Une explosion. A l'heure du « tout pour la pensée positive » Kate Tempest vous oblige à ouvrir les yeux sur le marasme ambiant. Elle l'a fait en musique, slam, hip hop, en théâtre, en poésie. « Europe is Lost » disait-elle alors que le Brexit n'était pas encore une réalité. « Let them eat chaos » à défaut de manger de la brioche, clame-t-elle encore. Et grâce aux éditions Rivages et à la traduction de Madeleine Nasalik, elle vous instigue aujourd'hui en français, Ecoute la ville tomber.

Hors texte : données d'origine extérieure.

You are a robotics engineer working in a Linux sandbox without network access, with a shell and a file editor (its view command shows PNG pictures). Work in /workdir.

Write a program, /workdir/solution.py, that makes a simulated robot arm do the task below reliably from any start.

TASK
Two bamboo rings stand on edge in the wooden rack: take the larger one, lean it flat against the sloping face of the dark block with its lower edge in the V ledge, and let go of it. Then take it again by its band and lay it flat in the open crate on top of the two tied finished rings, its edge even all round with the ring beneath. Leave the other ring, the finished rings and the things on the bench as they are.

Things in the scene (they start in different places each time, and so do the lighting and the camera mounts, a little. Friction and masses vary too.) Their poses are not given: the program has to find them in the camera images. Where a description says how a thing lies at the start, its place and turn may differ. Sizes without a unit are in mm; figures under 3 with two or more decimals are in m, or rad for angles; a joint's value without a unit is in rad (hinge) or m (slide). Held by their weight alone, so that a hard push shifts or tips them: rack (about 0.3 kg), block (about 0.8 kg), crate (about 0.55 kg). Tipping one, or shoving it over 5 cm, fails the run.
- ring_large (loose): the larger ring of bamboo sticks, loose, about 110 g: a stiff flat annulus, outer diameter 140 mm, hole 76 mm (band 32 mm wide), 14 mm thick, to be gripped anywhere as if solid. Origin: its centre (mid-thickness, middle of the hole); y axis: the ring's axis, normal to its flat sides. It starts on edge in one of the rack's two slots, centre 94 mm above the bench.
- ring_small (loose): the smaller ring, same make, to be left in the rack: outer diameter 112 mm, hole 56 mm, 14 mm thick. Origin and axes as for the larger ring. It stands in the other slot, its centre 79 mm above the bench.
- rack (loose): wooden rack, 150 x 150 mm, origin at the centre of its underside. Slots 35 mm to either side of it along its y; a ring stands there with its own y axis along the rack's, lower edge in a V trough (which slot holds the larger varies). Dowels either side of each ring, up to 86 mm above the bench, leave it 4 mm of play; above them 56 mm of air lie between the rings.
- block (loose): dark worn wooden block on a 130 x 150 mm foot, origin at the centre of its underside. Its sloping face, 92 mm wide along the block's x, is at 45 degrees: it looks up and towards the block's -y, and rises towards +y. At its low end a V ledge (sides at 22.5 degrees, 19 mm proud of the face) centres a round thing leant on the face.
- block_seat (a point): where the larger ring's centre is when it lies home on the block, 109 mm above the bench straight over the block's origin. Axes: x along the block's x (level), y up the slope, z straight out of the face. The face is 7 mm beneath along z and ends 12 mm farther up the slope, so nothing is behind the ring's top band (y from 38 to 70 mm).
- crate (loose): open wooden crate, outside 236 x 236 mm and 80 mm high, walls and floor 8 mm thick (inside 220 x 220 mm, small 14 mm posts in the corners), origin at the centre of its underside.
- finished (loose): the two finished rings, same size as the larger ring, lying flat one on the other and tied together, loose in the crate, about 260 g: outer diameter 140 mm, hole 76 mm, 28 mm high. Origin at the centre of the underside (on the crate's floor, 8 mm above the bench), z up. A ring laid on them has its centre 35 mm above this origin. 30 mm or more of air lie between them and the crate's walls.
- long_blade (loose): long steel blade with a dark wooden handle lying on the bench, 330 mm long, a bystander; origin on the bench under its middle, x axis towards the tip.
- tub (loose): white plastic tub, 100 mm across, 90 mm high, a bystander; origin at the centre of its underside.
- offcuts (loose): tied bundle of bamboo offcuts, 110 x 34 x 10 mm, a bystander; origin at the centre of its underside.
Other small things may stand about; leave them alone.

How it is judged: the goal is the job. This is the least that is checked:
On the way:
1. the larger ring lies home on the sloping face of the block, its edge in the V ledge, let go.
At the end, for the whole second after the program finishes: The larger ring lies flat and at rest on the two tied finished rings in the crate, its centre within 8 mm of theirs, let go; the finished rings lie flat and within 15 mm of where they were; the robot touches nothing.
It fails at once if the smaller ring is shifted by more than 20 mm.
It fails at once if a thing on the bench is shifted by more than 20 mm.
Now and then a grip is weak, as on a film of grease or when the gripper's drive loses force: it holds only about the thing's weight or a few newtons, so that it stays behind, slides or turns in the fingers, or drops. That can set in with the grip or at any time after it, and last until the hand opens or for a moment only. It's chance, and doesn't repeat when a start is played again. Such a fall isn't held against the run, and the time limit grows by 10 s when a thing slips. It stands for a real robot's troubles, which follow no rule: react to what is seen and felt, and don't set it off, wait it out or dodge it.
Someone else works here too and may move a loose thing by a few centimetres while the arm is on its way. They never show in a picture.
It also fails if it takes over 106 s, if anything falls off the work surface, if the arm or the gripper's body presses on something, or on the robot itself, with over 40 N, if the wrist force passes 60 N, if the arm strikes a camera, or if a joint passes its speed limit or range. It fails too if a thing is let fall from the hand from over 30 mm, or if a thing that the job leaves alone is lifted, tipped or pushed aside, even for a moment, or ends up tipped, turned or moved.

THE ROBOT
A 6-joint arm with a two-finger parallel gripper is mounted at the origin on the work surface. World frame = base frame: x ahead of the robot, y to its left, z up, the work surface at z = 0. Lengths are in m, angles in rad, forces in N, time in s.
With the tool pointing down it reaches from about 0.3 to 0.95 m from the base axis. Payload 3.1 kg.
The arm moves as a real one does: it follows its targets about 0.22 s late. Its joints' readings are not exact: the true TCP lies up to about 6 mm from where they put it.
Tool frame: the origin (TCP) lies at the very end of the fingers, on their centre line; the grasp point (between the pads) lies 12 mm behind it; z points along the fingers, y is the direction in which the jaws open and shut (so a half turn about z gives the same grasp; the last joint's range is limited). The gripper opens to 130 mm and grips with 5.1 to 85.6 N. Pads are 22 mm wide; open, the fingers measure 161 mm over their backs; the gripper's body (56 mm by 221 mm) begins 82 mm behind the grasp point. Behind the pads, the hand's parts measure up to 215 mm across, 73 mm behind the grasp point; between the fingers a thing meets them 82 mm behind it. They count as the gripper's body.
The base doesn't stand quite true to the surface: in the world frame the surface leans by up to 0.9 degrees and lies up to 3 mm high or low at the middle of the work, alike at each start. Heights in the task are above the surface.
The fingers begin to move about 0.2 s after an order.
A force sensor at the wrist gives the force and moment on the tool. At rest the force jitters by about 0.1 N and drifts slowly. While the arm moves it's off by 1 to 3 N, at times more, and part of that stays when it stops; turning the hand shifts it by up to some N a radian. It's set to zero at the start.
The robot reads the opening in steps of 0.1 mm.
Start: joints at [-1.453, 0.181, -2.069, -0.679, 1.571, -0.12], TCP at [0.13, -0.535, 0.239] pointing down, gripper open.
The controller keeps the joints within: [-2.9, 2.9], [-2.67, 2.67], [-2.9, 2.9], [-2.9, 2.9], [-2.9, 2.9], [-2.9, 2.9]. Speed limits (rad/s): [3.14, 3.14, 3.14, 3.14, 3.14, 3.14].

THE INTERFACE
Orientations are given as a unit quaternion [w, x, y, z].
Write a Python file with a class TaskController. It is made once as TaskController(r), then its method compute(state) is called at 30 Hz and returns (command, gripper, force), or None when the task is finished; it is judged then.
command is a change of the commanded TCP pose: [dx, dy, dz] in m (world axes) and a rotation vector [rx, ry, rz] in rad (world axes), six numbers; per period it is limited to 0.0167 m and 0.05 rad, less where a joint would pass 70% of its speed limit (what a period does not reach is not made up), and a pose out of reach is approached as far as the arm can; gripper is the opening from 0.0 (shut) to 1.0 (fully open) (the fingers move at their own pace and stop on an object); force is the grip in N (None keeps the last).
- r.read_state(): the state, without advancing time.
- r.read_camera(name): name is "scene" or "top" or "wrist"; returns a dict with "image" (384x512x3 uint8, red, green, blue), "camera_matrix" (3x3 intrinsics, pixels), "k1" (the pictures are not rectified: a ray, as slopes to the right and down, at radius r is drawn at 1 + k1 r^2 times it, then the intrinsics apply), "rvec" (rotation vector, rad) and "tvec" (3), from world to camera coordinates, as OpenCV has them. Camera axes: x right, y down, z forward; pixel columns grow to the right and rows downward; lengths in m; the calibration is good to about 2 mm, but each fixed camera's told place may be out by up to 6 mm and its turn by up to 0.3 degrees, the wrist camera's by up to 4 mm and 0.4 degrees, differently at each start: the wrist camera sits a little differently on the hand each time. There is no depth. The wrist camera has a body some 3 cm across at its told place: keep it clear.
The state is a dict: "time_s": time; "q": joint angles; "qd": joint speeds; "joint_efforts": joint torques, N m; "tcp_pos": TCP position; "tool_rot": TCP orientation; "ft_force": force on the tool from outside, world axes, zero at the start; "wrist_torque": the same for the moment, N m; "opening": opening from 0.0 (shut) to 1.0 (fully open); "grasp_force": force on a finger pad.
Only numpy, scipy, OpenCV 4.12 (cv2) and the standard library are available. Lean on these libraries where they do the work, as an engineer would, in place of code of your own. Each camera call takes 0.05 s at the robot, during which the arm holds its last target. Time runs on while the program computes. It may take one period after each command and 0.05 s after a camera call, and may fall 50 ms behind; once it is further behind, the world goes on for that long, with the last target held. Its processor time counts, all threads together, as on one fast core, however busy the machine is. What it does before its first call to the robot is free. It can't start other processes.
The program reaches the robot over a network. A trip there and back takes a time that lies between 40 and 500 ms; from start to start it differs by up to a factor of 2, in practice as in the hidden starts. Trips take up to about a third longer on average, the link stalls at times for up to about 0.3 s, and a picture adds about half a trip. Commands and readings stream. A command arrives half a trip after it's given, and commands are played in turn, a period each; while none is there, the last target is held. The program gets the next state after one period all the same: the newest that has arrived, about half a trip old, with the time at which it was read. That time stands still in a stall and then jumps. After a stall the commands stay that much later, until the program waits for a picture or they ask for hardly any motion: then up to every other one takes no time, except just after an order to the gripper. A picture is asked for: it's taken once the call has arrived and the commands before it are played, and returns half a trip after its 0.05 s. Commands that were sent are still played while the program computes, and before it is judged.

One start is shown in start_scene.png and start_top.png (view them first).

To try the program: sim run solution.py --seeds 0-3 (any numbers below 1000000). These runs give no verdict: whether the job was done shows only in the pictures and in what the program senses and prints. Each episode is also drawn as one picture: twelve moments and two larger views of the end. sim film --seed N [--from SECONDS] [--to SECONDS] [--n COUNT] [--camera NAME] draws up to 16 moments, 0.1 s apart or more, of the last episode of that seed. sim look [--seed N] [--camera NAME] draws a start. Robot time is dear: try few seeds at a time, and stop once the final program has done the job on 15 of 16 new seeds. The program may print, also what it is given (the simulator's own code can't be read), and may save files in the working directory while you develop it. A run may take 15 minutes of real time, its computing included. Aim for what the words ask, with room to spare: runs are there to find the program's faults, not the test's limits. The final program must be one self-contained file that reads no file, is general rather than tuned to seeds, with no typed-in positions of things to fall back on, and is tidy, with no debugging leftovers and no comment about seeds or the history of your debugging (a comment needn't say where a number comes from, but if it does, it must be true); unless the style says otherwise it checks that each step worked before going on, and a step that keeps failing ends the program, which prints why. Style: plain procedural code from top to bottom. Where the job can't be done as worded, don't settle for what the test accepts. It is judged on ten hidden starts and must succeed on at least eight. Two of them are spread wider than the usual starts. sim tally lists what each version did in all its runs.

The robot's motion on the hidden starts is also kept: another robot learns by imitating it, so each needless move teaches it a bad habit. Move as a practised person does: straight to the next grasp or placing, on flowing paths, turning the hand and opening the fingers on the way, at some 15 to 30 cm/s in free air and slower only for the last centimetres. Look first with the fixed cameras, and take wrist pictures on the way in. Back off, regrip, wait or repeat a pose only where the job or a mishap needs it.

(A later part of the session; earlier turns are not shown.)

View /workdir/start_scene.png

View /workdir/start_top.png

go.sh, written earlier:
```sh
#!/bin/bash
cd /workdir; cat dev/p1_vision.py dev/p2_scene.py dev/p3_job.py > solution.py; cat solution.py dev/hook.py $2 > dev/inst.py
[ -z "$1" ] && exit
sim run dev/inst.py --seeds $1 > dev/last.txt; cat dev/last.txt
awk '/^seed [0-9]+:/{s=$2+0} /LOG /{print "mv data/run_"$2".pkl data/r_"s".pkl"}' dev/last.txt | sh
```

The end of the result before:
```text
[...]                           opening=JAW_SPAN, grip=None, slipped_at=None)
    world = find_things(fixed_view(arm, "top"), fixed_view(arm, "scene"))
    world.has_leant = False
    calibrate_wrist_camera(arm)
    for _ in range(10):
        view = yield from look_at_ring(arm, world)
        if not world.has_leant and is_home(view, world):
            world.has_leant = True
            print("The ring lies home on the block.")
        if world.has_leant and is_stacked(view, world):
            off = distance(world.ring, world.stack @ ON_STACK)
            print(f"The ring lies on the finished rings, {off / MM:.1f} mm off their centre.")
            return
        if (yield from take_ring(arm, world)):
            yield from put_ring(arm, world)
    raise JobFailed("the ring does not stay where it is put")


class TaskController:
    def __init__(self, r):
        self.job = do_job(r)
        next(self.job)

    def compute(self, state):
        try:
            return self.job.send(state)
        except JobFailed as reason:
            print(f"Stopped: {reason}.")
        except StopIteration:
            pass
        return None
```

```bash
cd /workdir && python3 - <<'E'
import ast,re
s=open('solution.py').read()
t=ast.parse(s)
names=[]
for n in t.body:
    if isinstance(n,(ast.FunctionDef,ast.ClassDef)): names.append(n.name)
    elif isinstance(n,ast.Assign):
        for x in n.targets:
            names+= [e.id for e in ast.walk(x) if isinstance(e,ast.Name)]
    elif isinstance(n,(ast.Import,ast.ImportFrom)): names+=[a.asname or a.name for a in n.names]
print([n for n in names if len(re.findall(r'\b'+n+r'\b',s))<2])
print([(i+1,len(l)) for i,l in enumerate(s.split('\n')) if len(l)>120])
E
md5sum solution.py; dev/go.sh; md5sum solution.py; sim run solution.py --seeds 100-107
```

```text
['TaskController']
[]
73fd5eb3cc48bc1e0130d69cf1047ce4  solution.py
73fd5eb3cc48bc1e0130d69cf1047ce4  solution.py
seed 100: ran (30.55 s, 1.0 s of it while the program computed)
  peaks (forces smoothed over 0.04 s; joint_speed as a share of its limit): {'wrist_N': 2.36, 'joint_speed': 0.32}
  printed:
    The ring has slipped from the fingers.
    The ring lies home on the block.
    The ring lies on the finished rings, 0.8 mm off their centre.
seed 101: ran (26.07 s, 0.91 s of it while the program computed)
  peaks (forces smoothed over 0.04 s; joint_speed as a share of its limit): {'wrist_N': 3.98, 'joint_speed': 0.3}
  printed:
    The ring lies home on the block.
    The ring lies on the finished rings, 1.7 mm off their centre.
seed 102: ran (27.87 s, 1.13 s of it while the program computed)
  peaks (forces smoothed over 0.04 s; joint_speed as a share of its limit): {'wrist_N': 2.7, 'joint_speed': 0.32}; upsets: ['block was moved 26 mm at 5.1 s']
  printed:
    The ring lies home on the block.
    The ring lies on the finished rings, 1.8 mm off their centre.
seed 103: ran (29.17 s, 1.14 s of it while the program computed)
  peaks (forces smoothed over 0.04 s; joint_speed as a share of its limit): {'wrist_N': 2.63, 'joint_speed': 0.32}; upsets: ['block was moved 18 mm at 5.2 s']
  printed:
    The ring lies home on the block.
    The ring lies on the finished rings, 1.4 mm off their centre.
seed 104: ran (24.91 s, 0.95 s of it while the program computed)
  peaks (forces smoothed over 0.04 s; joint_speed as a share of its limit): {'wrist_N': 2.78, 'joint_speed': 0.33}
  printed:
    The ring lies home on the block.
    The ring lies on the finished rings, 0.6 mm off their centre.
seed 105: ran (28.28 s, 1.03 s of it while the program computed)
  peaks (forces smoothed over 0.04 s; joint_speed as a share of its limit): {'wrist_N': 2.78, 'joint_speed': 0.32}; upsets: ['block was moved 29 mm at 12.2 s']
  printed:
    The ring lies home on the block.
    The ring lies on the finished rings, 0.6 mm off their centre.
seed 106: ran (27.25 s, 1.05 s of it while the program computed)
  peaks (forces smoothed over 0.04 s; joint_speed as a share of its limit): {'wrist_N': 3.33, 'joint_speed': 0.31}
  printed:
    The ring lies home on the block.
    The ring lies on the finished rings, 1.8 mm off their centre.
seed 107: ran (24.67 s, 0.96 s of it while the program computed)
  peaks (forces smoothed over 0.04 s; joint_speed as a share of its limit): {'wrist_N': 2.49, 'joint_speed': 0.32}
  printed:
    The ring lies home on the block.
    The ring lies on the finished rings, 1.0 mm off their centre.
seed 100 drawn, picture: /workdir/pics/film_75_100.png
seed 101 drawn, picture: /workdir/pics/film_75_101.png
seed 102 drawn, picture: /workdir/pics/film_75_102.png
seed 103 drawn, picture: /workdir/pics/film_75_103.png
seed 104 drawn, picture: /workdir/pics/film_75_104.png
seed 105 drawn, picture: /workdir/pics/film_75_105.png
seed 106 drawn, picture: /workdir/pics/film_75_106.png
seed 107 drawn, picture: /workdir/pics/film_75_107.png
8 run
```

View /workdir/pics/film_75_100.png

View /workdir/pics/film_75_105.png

« Regarde la ville s'écrouler pour se relever à travers la brume et les mains rouges de sang. Continue à t'accrocher à tes ballades sirupeuses en mode karaoké. Trouve ton talent. Traque-le, enferme-le dans une cage, donne la clef à celui qui a le pognon et félicite toi pour ton courage. Dandine-toi sur ta chaise, balance une œillade au type haineux que tu vas ramener chez toi de toute façon. Clame ta fidélité sur les toits. Rien n'est pour toi mais tout est à vendre, bats-toi la bouche pleine de cendres et touche le fond, tu finiras par prendre goût aux secrets et à la déception. Autour de toi on te vend du rêve et à la fin tu ne sens plus rien. Aspire, recrache, le mix parfait. Pique l'aiguille profond dans ta veine, essaie de prendre éternellement ton pied. Maintenant ferme les yeux et arrête.
Le problème, c'est que ça ne s'arrête jamais. »

Trop pessimiste pensez-vous ? Le pensez-vous vraiment ? Non, il s'agit seulement d'un constat d'échec, bien réel, lui, s'étirant sous nos yeux. J'en veux pour preuve les personnages de Ecoute la ville tomber, ni plus bêtes ni plus malchanceux que d'autres. Faisant juste partie de ce monde ahuri que nous partageons tous, qui semble avoir perdu tout sens commun.

Des histoires de vie somme toute banales, enfants de divorces, enfants de déceptions, essayant de bâtir un avenir différent, échouant. Enfants voulant croire à l'espoir. Le travail, quel qu'il soit, l'abnégation, la discrétion, la passion, toutes ces choses qui en théorie sont supposées fonctionner, se heurtent à la Vie. Quel sera le salut ? Rien ne se perd, tout se transforme, est-ce pour le mieux ?
Londres gentrifiée, froide, insensible et ses enfants qui s'accrochent.

Une superbe histoire d'amour pour couronner le tout, Harry et Becky sublimes, émouvantes jusqu'aux larmes, à elles deux un oasis de tendresse dans un monde formaté et froid, impitoyable.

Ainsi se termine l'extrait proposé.